Aquí Oppenheimer se coloca en el terreno de la ficción, pero su querencia por la estética desbordante se mantiene intacta, aunque ese desbordamiento tienda hacía lo gris y lo parsimonioso. En este caso, el modelo elegido no es otro que el musical clásico, cantado y sin apenas coreografías, en una película surcada por discretos números filmados casi siempre en plano secuencia en los que los personajes exhiben sus sentimientos, aquellos que (se) esconden cuando la palabra no viene acompañada por el score.
Olvídense de cualquier afán de espectacularidad: el aislamiento y la soledad piden ritmos mortecinos y el cineasta texano no traiciona su propio planteamiento, lo que hace que ver The End sea como atravesar la Eyre Highway (1675 kilómetros en línea recta) con un Simca 1000.

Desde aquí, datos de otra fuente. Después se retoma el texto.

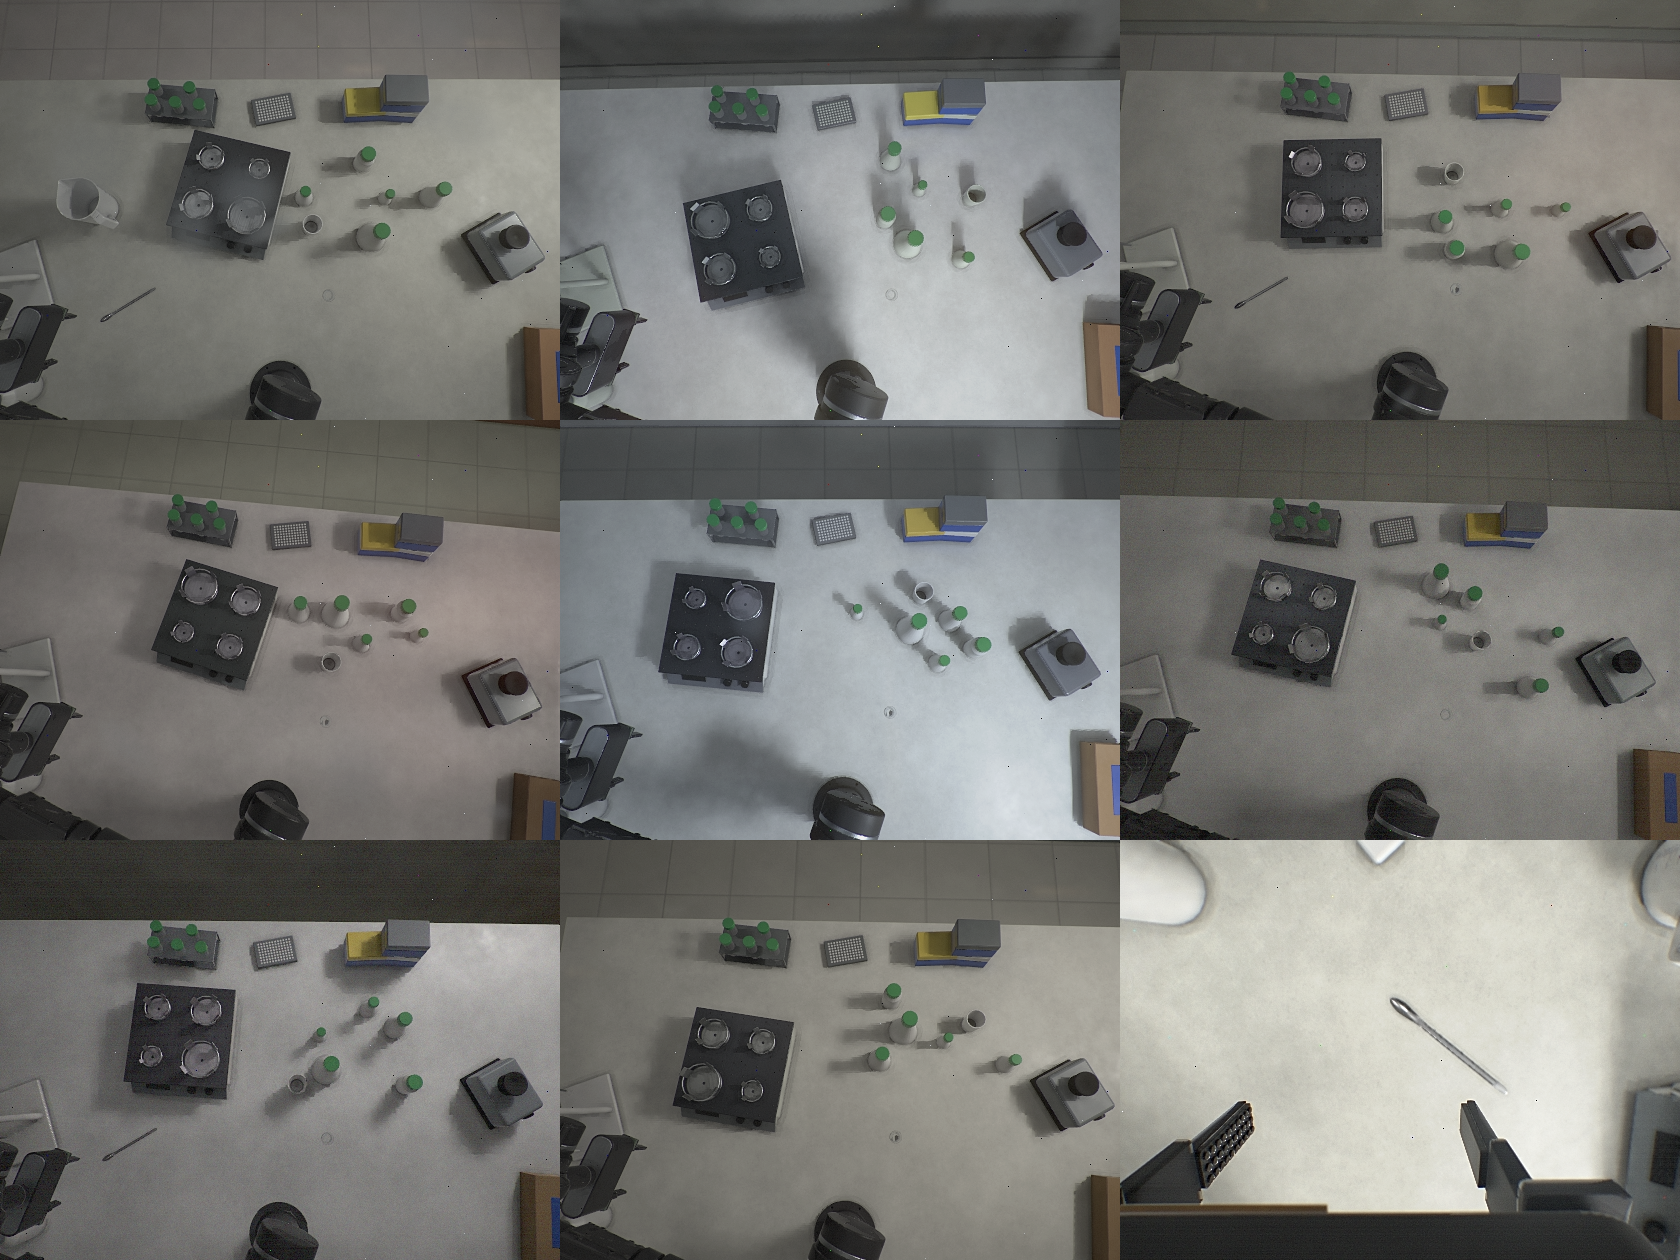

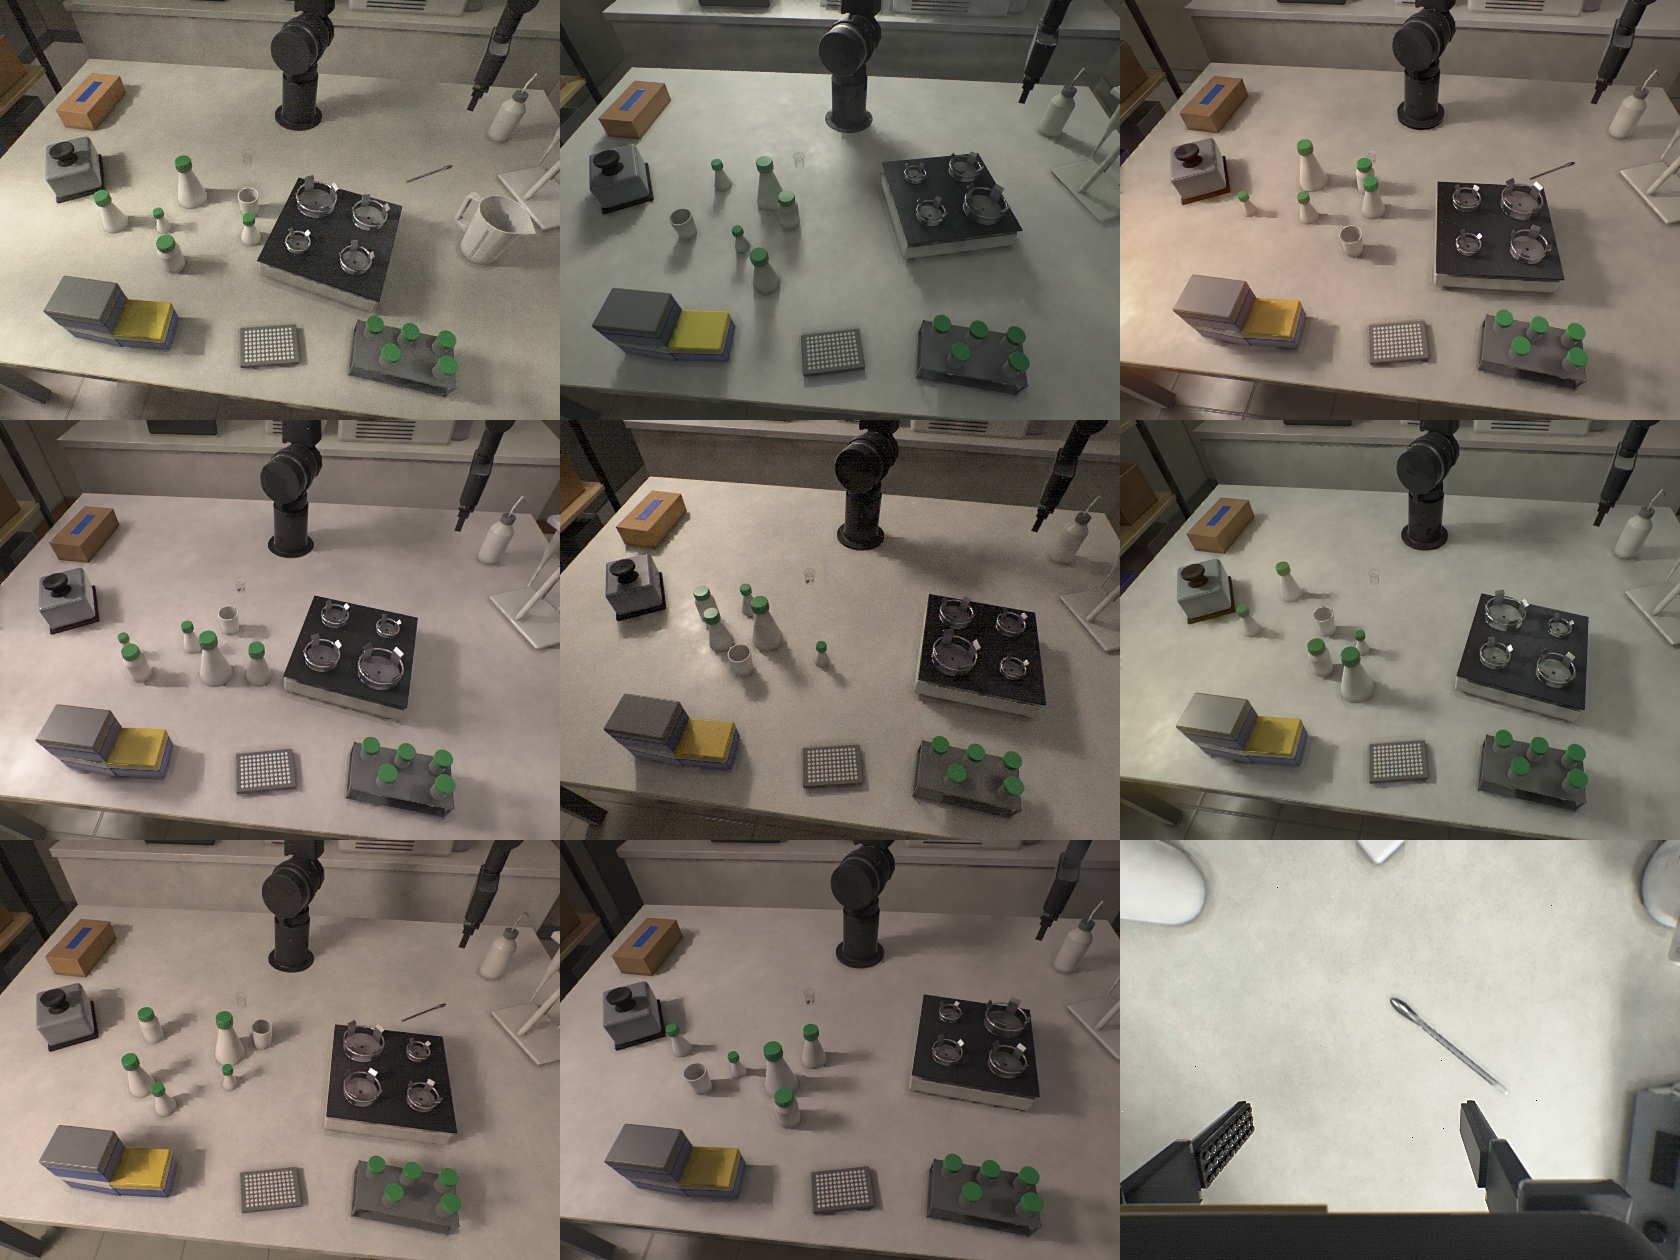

La elección de un género casi extinto, las referencias pictóricas y los continuos intentos del padre por reparar su terrible pasado parecen hablarnos del refugio que suponen determinadas ficciones cuando ya no queda nada. La ominosa metáfora no deja de tener su lucidez, solo que la arbitraria duración, que resuelve de un plumazo y atropelladamente sus pequeños conflictos en un apresurado último acto, hará que buena parte del público desee que la promesa de ese final que anticipa el título llegue mucho más pronto de lo que lo hace.
Si Oppenheimer da un salto sin red que, muy probablemente, haga que The End sea veneno para la taquilla, la chilena Maite Alberdi se pasa a la ficción con una historia basada en hechos reales. En el comedor del hotel Crillón, la escritora María Carolina Geel (Francisca Lewin) le descerraja cinco tiros a su amante e inmediatamente es detenida y puesta a disposición del juez. El lugar de la otra, que nos contará todo ese proceso ocurrido en 1955, está en las antípodas de la frescura que rezumaba, por ejemplo, El agente topo (Maite Alberdi, 2020).
Las estrechuras vitales que oprimen el espíritu afanoso de una secretaria judicial que termina semiabandonando a su marido, a sus dos hijos y un hogar tan espacioso como un cerillero para acomodarse en el amplio departamento de la procesada están filmados como una telenovela de época de cadena generalista. Todo luce antiguo, desde los decorados hasta esos desenfoques parciales de la imagen.
La intriga carece de todo interés, se torna repetitiva cuando los testigos reiteran las mismas confesiones mirando a cámara en una sucesión de banalidades que nada aportan al desarrollo de la película y que ocupan buena parte de su primer tramo.
Tampoco incorpora grandes revelaciones la pequeña odisea de emancipación de Mercedes (Elisa Zulueta), cuya actuación es el sostén de esta obra inocua y plana que, en España, podría disputarle el liderazgo de la franja vespertina a La promesa y La moderna. Así que no sería descartable, dicho esto sin un ápice de ironía, que Netflix terminase reconvirtiendo este largometraje en una miniserie a la que, en virtud de una fórmula ampliamente testada, no le faltarían adeptos. Al tiempo.